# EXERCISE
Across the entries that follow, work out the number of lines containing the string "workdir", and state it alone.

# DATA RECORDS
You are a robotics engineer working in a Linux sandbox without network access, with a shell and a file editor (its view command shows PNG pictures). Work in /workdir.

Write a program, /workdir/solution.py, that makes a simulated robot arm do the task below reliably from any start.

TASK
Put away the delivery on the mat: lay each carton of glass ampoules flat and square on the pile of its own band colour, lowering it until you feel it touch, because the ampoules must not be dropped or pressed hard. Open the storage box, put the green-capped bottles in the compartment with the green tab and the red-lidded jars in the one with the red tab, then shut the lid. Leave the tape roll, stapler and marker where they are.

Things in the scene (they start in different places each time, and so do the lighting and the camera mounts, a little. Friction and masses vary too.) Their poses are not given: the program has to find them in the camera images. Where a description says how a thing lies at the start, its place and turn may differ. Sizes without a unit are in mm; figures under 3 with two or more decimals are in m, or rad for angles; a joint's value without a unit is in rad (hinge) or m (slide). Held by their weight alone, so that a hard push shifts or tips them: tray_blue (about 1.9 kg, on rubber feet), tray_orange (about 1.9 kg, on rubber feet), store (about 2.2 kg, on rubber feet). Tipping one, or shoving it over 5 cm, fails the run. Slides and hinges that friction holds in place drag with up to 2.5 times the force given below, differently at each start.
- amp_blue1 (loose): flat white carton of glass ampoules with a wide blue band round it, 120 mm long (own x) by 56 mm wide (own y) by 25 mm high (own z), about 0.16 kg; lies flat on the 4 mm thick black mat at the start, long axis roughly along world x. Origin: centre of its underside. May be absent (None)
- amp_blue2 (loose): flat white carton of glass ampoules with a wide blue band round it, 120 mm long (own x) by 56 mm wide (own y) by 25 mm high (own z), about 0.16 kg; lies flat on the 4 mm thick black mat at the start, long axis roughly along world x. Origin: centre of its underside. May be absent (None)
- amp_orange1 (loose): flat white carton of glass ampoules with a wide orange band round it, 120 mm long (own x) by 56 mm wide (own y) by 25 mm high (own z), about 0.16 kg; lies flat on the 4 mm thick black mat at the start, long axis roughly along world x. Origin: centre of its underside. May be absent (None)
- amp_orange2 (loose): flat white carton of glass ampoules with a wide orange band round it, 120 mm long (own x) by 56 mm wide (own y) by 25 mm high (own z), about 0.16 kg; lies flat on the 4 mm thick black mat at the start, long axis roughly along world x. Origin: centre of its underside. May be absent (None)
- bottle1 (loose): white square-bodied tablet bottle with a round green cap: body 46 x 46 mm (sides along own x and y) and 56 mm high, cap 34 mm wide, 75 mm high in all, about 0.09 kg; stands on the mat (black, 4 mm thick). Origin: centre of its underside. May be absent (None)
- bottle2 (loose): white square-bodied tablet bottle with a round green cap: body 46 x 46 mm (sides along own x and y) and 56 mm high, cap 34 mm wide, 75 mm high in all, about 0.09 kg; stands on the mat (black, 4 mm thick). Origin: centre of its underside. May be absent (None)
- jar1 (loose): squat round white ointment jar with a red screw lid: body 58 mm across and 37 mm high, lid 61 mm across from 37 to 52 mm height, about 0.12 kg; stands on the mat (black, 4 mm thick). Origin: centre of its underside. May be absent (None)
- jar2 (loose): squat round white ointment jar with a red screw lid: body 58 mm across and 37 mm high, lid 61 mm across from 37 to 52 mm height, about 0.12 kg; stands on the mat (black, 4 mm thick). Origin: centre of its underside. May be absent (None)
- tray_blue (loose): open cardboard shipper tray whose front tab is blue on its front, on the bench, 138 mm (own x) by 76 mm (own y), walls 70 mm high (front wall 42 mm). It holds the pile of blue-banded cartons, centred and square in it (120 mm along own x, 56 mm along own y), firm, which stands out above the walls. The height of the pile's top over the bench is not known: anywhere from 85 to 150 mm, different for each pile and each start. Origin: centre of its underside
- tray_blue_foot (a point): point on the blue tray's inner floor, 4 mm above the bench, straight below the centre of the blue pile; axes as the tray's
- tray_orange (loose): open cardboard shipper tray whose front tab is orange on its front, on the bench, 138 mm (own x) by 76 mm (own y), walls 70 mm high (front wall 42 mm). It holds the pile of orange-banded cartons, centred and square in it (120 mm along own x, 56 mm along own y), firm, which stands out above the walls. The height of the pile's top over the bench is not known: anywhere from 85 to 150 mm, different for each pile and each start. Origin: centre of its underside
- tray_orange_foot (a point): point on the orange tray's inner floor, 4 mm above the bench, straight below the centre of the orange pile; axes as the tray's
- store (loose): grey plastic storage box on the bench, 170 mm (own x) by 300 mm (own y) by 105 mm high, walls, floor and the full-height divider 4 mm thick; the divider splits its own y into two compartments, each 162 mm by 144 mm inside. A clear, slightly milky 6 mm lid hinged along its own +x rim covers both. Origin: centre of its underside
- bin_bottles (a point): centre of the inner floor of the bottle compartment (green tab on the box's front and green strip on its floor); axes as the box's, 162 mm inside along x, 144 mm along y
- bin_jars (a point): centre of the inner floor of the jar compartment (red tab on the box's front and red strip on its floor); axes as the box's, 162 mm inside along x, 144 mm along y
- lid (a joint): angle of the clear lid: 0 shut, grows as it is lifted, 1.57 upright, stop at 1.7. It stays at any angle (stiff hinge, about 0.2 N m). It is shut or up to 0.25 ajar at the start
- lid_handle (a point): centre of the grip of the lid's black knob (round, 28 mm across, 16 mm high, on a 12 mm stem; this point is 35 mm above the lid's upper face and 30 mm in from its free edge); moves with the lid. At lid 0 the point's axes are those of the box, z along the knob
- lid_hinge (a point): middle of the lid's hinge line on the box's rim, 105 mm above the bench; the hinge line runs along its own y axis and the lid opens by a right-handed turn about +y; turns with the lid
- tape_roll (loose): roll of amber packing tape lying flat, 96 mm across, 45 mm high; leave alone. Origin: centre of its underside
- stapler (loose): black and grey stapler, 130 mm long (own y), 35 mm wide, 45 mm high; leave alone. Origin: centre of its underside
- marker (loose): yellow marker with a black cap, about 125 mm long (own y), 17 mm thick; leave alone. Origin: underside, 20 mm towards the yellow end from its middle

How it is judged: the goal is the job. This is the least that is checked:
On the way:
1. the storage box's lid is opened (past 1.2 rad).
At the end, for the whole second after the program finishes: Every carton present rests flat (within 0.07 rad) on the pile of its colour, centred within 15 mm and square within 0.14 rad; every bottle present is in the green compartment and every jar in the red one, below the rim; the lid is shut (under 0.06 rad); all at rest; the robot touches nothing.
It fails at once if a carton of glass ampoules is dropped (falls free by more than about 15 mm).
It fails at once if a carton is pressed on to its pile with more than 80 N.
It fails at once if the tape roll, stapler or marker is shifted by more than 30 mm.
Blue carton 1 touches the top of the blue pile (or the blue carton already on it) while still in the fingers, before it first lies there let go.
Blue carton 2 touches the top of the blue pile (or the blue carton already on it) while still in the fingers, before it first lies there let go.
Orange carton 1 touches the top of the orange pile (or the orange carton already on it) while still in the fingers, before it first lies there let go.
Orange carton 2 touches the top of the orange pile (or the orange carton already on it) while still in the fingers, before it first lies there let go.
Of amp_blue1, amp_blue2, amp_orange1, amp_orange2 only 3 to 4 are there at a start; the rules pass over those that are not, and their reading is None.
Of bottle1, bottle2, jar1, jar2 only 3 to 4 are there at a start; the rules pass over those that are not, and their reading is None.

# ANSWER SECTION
2